Tuesday, March 9, 2010

Jonathan Swift

Jonathan swift was born in Dublin but during his life he switched between living in Ireland and England with his mother, as his dad died before he was born. During his time of living with his mother, Swift often saw her encounter many financial issues, which of course affected him and caused him to move in with his paternal uncle in Ireland. Obviously this lifestyle was distressing and like most people this affected his attitude and works later on in life.
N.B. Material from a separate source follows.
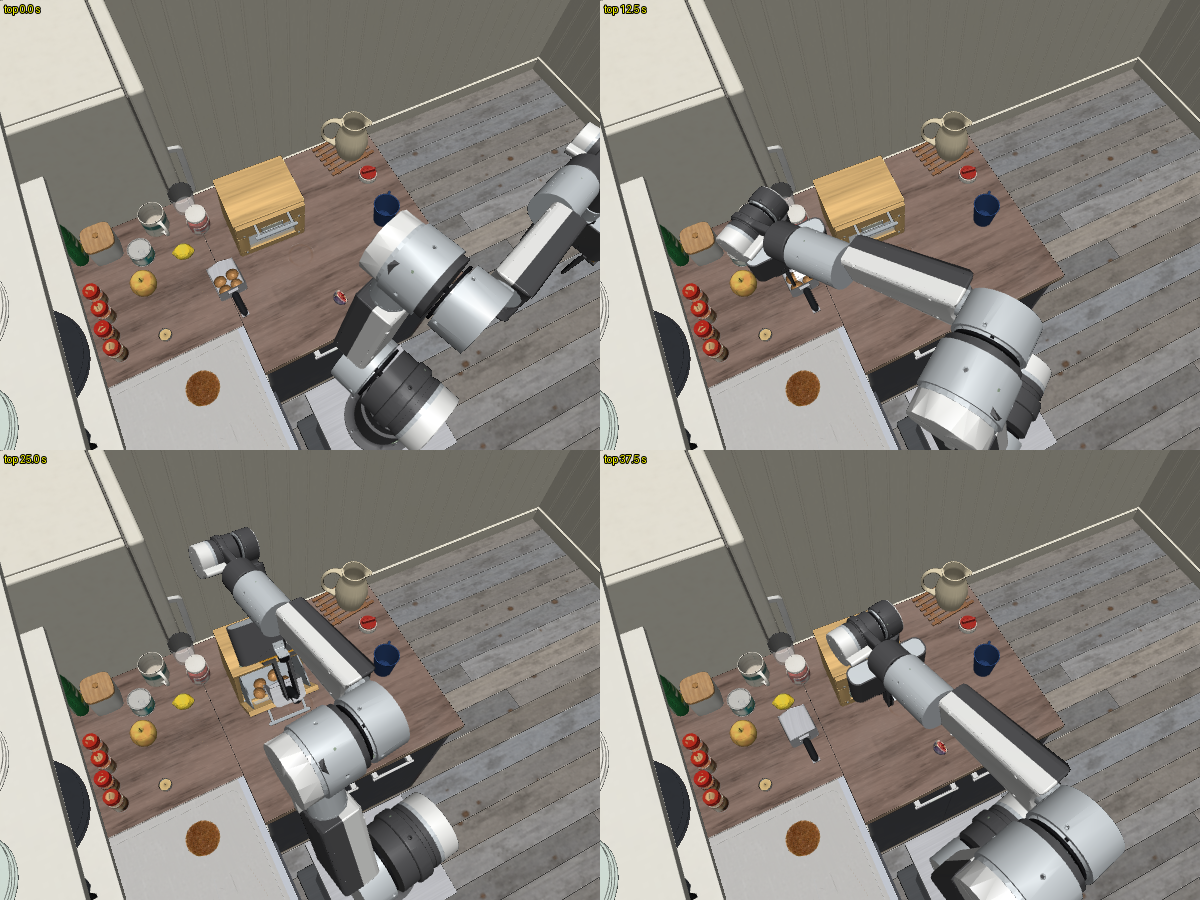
However, Swift turned out to be a very competent person academically and placed his strengths into getting a BA degree. However, his troubled past could not be forgotten. This became obvious as he went into his main track of life. Although Swift had many jobs such as becoming secretary for Sir William Temple, and other interests such as poetry, Swift was most famous for being a prose satirist. This alone includes a lot of sarcasm and includes a lot of bitterness towards something, mostly towards a piece written by someone that the satirist does not agree with. This shows that Jonathan Swift’s upbringing and life caused him to be a rather cynical person but on the other hand it’s hard to blame him when he had to deal with a fatherless lifestyle in Ireland that was experiencing so much poverty at the time.
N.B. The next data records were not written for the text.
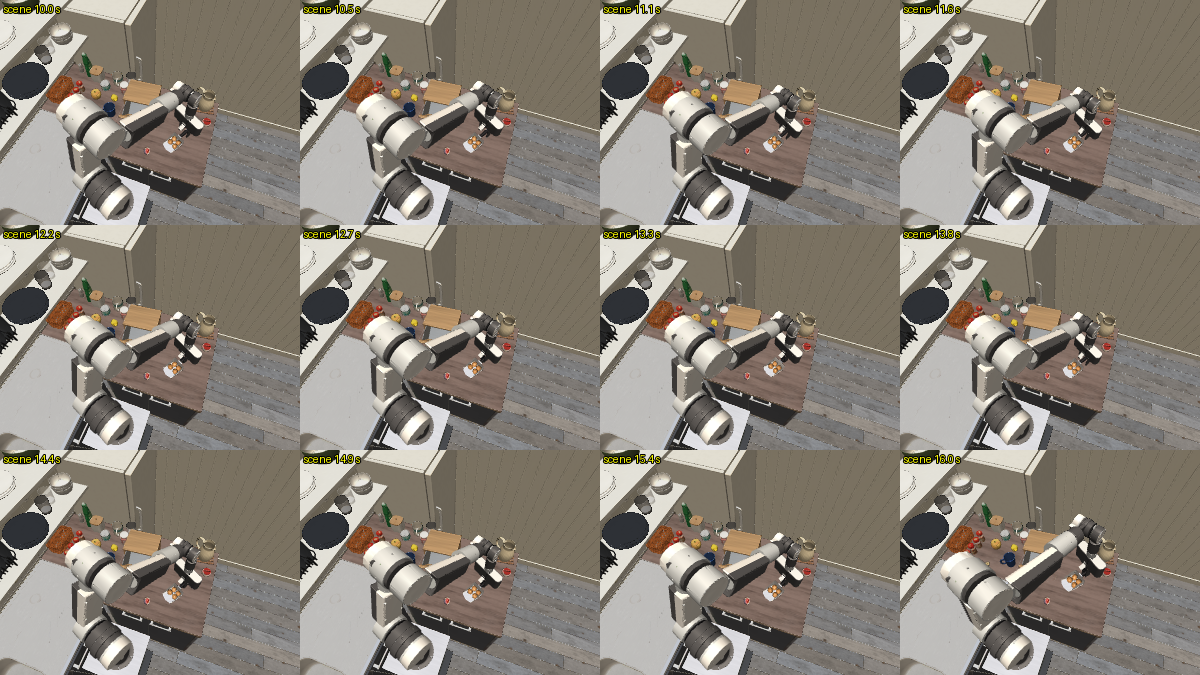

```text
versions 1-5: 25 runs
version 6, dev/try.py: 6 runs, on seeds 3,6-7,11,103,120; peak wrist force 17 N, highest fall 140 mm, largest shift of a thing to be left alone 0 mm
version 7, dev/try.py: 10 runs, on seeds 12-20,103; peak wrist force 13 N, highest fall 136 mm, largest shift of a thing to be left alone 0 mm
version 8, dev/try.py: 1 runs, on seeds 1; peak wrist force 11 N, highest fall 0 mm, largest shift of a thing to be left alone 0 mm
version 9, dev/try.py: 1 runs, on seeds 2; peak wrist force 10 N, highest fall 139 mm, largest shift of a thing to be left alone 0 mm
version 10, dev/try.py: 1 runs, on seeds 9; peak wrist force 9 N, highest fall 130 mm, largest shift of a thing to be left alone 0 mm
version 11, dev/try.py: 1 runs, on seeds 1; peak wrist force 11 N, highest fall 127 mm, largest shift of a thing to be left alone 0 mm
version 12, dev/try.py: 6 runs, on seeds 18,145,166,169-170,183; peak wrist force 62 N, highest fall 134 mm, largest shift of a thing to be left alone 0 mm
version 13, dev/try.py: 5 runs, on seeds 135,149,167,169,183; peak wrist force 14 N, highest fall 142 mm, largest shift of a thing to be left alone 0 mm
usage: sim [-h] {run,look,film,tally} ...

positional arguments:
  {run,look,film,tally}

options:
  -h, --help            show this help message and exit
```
Swift wrote many satirical pieces however the one that he is most noted for is ‘A Modest Proposal’. Basically this proposal, one of many written by Swift, is his way of describing his opinion on the Irish society and how the state deals with poverty, especially among families with children. The Modest Proposal is in element what it says it is in my opinion, a dry and subtle way of Swift expressing his passionate opinion and is in some places rather humorous.

At the beginning of the proposal, Swift is clearly compassionate for the condition that Ireland’s mothers and their children are placed in, but by the second sentence, Swift enters into judgmental views. Swift drives the image of Irish mothers who are “forced to employ all their time” begging for food along with their children. He puts a heavy negative tone on these situations and focuses on it throughout his paper to later reinforce his point that anyone who can come up with an effective and true way that these children can be used to be productive members of society would be doing the nation a massive favour.

It is clear to me that the bitterness of Swift’s upbringing is being filtered into this piece of prose, however it is exaggerated in order for it to serve it’s purpose. In essence, this piece is to be a social comment on economics, which most would agree is usually a dry and dull area to cover, however Swift uses ludicrous and strange ideas as to how to solve many issues. After claiming that the current “problem solvers” of his time were rather inadequate, Swift forms an idea much more adequate – that the Irish should eat their children. In detail, Swift claims that a one year old child is a “most delicious, nourishing, and wholesome food; whether stewed, roasted, baked or boiled” and by eating their children, parents neither have to pay for food, poor children are not placed onto the streets so they do not become a nuisance to society, but also from a religious point of view, it also helps to prevent abortions. He furthers this whole idiotic idea by suggesting that “one male can serve four females” and that the others should be fattened and given away so they can be farmed into becoming a delicacy. He goes into further specifics that say that by harvesting children, Ireland can have some food that would be available all year round (unlike Potatoes, which many people were bitter towards at this time as it was during the Irish famine). The irony of this is that the way Swift puts ideas across makes it seem that he is assuming his audience automatically agree with him that eating children is the obvious and most ethical way to dealing with the social issue that Ireland were experiencing at the time. He also suggests that by this method, not only does the family benefit, but the landlord and the nation also benefit economically.

However, the audience needs to look past the ridiculousness of his suggestion as in essence, Swift is commenting on Ireland’s social and political issues. Not only this but it revealed to the reader of Swift’s past. I think that this is a very brave thing to do. Because of this, Swift’s audience gain a sense of why he feels the way he does and why he is so cynical towards the Irish’s ability to solve issues sensibly. This sense of honesty possibly makes the reader sympathetic to Swift’s views, and takes his views on, when he is satirising his nation’s attempt to deal with social issues.

It is generally understood that Swift offers a selfless and quite a humble opinion. However he makes it clear that other more selfish ideas are deemed to be wrong in contrary to his. An example of this is that Swift often satirises the work of Adam Smith, a well know empiricist and ‘founder of economics’. Smith was under the opinion that society had little impact on human nature. This view is satirised by Swift who thinks that society is clearly the foundation of human behaviour. As well as this, Jonathan Swift clearly empathises with the poorer end of society so when Adam Smith clearly shows favoritism for the more wealthy and insists that ‘wealth’ is those who appreciate art and have a good education; there is obviously clear confrontation between the two views.

In conclusion, although at times Jonathan Swift provides a very unique yet obviously unpractical view of how to improve a situation, his intensions are truly honorable. At times I do honestly think that he is going down wrong roads of how to deal with such problems but have found them entertaining nevertheless and they especially encourage me to read on further. It is by doing this that I realise that I am reading material from a man who has been truly affected by poverty in his country, whatever poverty is considered to be, and that he is trying to defend the type of people of whom he grew up with.